Plastics and Tiny Animals
Single-celled marine predators called Dinoflagellates have been found by scientists studying plastic pollution to have severely restricted growth as a result of consuming microplastics.
A recent study published by Frontiers in Marine Science, found that after consuming microplastics, these organisms can grow 30% slower.
These animals form an important basis for the transfer of energy and sadly also pollutants, up the food web to larger animals. The transfer of plastics is called bioaccumulation.
This happens when plastic degrades to a small enough size to be consumed at the base of a food chain at a low concentration. The lowest level consumers, in this case Dinoflagellates, are then consumed by larger fish in great numbers, increasing the concentration of plastic up the chain. This process continues all the way to our most enigmatic co-habitants of the planet, and even to the food we eat (more on that later).
So studying the micro can help us understand the effects on animals we are more familiar with, like dolphins, or crabs.
Plastic consumption has wide implications up the scale and “can almost halve the abundance of dinoflagellates, which will have an impact on the larger marine animals that feed on these tiny creatures.”
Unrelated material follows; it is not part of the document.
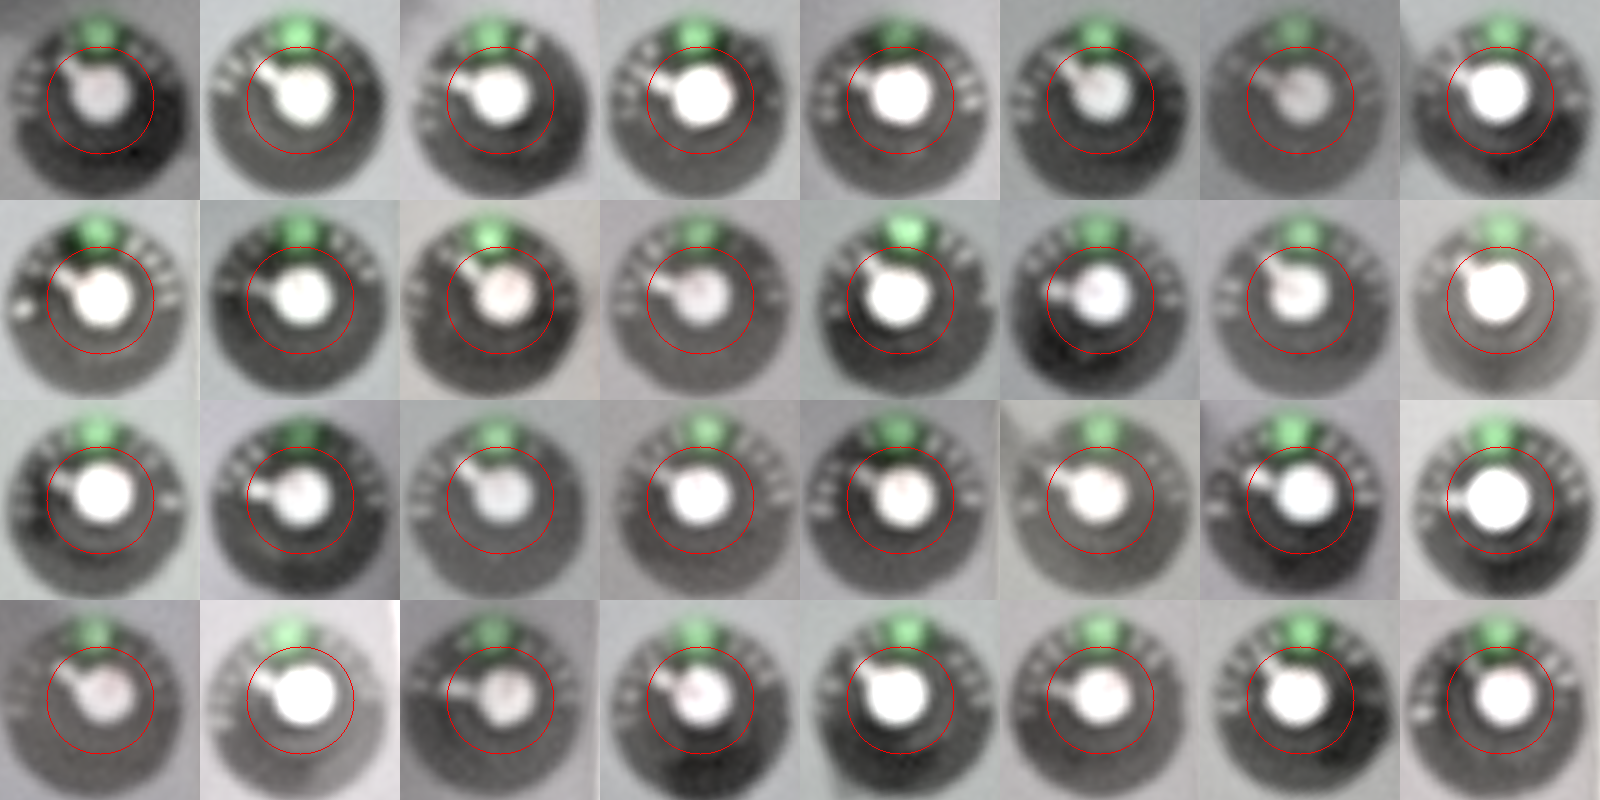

Victoria Fulfer, who worked on the project wanted to find out if the microscopic plastics that we know are in the sea might be mistaken for food by these animals. Of the three species studied, two would quite readily consume the plastic waste of the human species. One species however, due to a different feeding habit whereby it wraps its prey up before consuming it externally would not - which suggests that not all species will be affected the same.
The study is ongoing and the team are looking to see how older plastics compare to the fresh plastic that was used in the study. This is an important step as algae and bacteria grow on plastics, which in turn makes them more appealing.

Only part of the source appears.